In Afghanistan, where the report said targeting emphasizes lethal attacks, government corruption, “endemic lawlessness” and the “egalitarian Pashtun structures” associated with the Taliban hindered the effectiveness of efforts, the report found.
“Senior Taliban leaders’ use of sanctuary in Pakistan has also complicated the [targeting] effort,” says the report, written by the CIA’s Office of Transnational Issues.

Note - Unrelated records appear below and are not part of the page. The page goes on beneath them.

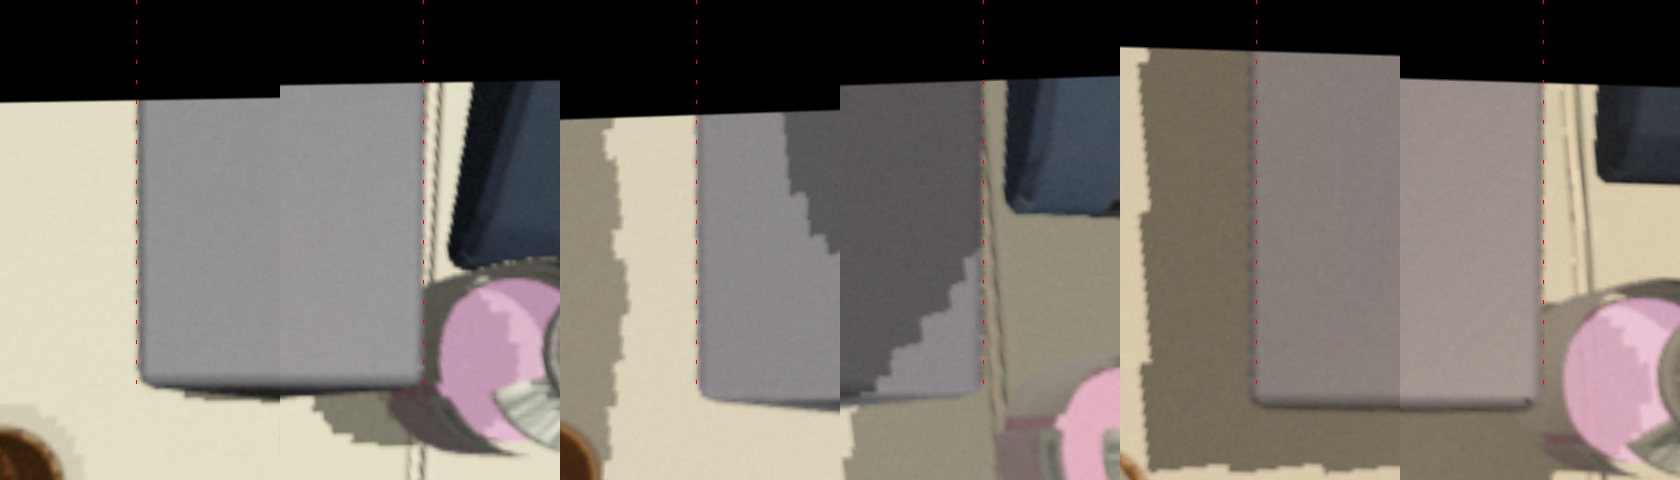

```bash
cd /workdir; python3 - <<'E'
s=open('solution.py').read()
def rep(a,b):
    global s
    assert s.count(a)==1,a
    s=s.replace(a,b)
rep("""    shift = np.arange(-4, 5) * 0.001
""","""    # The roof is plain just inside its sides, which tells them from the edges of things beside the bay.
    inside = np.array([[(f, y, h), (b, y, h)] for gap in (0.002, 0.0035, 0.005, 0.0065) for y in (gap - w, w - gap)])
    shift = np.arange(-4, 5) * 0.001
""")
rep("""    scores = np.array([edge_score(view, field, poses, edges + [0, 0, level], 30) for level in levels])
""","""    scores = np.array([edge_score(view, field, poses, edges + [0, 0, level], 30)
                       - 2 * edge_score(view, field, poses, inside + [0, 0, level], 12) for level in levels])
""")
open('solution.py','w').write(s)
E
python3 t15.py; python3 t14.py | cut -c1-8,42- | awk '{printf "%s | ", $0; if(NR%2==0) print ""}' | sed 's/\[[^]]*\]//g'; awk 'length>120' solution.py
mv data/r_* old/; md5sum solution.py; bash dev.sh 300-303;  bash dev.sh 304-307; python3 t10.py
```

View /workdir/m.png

WikiLeaks Releases Downbeat CIA Appraisal of Strikes in Afghanistan, U.S. News and World Report
The CIA analysis released Thursday provides a new snapshot into the intelligence the White House and Pentagon were working with at the time. It acknowledges that “high-value targeting” had been conducted against the Taliban only on an intermittent basis at that point, with limited effect. Counterinsurgency operations conducted against the Taliban to that point had moderate effect, according to the report.
CIA analysis: ‘high-value targeting’ had limited effect against Taliban, Washington Post
Bloomberg has a report on Afghans who had become millionaires from U.S. contracting.
We are driving to the Nawa district, just 30 minutes outside Lashkar Gah, the capital of Helmand province in the southwest corner of Afghanistan. Matie is going to show us how he first became a millionaire.
Earlier that morning, photographer Lorenzo Tugnoli and I found Matie sprawled on his office floor. He’d spent the night Facebooking—until he passed out. In the corner, on the armrest of a brown couch, a Dell laptop flashed an error message. Stacks of blue posters for the cell phone company Salaam lay against the wall. Matie had recently bought the local Salaam distribution license. It’s his latest project.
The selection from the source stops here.